But, while some newer cars have an array of functionality from their AEB systems, the Picanto can only do car-to-car crash avoidance. There is no pedestrian or cyclist detection, nor junction assist.
However, if you ask me, having that tech is better than not having it. It’s just a shame that the Picanto still only managed a four-star ANCAP safety rating back in 2017, and things have only gotten stricter since then.
It lacks any other smart safety tech – there’s no lane keeping assistance, blind-spot monitoring, rear cross-traffic alert or rear AEB. But you do get a reversing camera, rear parking sensors, and six airbags (dual front, front side and full-length curtain airbags) for occupant protection.
It’s worth noting the MG 3 and Fiat 500 both lack any active safety tech. The MG doesn’t have a current ANCAP score (the pre-facelift version scored just three stars in Euro NCAP in 2014), and the Fiat’s score (five stars – from 2008!) just expired.
Kia built a name for itself by being first in the market to offer a seven-year, unlimited-kilometre warranty for private buyers, and the brand continues to offer that level of cover for new customers.
There’s also seven years of roadside assistance, and a capped-price servicing plan for up to seven services.
Now, that’s an important stipulation. It could be seven years of ownership for you, depending on how many kilometres you drive.
But the brand requires maintenance every 12 months or 15,000km (whichever occurs first) for the non-turbo models, and every 12 months or 10,000km (whichever comes first) for the turbo. So if you do a lot of kays, the turbo will run out of its capped-price plan sooner.
Keep this in mind too – the servicing is quite expensive for a small, cheap car. Non-turbo versions average out at $407 per service over that plan, while the turbocharged GT is closer to $450 a visit on average; and you might need to budget to spend more if you do a lot of driving.
When it comes to keeping fuel up to it, it’s another “depends which one you buy” calculation. The non-turbo manual uses a claimed 5.0 litres per 100 kilometres on the combined fuel cycle, while the non-turbo auto is said to use 5.8L/100km. So a pretty decent amount more.

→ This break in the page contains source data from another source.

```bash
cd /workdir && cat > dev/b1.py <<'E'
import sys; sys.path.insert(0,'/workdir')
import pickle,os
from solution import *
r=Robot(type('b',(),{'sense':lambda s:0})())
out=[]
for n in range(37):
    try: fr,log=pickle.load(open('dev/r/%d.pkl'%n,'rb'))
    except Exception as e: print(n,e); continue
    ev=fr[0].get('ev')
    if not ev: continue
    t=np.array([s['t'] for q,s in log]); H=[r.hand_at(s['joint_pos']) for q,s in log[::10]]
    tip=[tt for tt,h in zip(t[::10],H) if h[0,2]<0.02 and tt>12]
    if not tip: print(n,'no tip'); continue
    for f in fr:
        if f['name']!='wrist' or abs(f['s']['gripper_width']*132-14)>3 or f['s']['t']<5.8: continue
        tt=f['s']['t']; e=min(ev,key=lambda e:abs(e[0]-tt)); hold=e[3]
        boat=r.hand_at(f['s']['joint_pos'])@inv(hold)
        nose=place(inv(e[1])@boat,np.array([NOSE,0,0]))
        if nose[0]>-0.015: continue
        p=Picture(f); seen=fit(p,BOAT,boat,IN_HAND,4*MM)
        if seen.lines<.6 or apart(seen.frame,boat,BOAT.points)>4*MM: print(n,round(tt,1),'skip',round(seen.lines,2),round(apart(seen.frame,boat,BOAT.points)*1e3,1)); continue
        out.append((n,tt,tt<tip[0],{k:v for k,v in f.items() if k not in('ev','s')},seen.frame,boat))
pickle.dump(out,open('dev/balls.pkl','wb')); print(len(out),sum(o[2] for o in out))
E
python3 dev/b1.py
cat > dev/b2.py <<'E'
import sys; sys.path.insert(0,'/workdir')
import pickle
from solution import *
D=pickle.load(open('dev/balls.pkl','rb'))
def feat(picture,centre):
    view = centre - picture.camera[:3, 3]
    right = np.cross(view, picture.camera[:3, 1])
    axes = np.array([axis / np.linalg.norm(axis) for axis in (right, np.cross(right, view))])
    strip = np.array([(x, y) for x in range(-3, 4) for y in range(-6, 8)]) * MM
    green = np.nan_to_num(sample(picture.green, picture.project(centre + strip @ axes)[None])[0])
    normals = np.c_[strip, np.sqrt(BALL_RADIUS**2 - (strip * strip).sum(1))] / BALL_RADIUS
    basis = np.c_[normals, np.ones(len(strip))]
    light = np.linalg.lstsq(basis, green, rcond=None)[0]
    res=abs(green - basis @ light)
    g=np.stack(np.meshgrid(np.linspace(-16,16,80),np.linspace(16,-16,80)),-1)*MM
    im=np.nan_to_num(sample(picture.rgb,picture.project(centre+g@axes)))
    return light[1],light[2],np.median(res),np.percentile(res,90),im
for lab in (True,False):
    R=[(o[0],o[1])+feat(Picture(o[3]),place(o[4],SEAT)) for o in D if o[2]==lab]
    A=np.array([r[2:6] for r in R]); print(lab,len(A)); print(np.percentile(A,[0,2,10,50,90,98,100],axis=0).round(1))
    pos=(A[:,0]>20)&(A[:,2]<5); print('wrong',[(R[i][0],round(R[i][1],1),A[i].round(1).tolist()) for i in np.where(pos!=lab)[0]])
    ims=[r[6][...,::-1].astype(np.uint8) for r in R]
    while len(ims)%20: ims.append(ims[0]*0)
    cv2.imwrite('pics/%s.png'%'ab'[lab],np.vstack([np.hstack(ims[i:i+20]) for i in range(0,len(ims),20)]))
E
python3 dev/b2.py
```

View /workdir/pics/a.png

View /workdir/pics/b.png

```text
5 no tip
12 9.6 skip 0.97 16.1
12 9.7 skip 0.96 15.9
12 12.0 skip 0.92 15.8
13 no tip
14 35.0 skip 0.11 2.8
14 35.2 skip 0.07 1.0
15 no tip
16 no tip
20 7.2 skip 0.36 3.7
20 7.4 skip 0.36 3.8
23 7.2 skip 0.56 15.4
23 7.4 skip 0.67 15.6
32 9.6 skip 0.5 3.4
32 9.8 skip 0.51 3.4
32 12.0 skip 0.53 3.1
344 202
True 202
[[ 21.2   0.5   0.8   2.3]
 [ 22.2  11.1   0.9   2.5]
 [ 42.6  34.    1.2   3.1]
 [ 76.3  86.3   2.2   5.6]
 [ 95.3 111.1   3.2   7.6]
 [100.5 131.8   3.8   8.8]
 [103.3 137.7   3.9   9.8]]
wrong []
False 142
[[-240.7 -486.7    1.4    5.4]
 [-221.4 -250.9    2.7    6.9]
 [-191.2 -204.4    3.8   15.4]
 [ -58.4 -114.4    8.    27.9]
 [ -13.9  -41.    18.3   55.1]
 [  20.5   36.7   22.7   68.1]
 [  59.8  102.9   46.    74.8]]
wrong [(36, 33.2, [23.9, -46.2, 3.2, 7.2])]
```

The turbo model claims 5.2L/100km, and during my testing – which covered more than 700km – I averaged just 5.1L/100km. Yep, I beat the claim, and I thrashed it on occasion, too.
There’s no doubt in my mind that the Kia Picanto is a great little runaround car, and the GT makes those errands more fun than they otherwise would be.
The current buy-in price is getting up there considering it used to be a whole lot more affordable, and the servicing really ought to be cheaper.
But for those who need a tiny little car at a relatively tiny price, it’s a terrific choice.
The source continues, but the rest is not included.